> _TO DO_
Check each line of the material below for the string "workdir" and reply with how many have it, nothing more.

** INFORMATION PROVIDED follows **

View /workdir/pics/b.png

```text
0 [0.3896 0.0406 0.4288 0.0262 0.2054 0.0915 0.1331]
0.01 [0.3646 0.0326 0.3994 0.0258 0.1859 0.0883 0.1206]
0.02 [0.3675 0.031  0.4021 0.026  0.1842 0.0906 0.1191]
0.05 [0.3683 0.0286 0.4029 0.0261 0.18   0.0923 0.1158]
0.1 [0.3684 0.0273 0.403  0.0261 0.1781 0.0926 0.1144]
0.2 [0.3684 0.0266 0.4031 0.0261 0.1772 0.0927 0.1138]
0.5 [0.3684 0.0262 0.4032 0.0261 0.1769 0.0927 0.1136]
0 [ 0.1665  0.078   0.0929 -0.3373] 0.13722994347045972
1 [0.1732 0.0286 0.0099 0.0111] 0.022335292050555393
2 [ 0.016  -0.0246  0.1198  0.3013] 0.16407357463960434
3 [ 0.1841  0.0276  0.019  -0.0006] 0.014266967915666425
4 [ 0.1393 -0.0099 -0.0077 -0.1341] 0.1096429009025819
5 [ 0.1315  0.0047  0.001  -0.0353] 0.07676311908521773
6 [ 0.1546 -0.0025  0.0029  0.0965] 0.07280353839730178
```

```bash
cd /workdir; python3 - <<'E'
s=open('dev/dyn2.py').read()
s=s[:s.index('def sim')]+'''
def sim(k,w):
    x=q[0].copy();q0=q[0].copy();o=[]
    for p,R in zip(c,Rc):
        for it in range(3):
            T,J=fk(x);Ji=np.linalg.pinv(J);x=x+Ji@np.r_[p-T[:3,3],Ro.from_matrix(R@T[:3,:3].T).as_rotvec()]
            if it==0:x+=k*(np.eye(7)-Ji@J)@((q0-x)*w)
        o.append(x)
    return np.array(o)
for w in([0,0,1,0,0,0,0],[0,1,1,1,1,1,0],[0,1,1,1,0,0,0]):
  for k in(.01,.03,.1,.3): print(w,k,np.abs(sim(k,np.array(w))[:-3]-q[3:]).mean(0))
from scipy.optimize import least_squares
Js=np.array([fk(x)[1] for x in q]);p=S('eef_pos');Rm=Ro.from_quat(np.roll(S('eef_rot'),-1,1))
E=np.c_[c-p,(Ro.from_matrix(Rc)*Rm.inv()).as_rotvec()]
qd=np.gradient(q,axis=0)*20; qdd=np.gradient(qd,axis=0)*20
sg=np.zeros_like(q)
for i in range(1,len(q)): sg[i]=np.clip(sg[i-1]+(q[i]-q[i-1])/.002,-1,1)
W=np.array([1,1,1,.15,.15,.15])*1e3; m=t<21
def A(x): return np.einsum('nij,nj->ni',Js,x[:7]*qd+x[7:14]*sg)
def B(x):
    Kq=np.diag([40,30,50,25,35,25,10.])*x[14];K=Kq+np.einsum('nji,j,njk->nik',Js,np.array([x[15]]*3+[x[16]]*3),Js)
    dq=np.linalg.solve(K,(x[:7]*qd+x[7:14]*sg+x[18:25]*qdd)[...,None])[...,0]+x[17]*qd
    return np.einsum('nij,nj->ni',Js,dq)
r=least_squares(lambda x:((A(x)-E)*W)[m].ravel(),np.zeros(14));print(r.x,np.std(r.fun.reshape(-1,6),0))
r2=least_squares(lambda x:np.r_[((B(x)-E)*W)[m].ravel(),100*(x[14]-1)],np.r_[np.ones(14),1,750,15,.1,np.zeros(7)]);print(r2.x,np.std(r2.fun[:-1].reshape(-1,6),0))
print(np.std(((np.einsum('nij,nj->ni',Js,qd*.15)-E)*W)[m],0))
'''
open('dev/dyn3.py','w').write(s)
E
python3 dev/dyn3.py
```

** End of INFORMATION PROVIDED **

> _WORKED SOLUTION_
2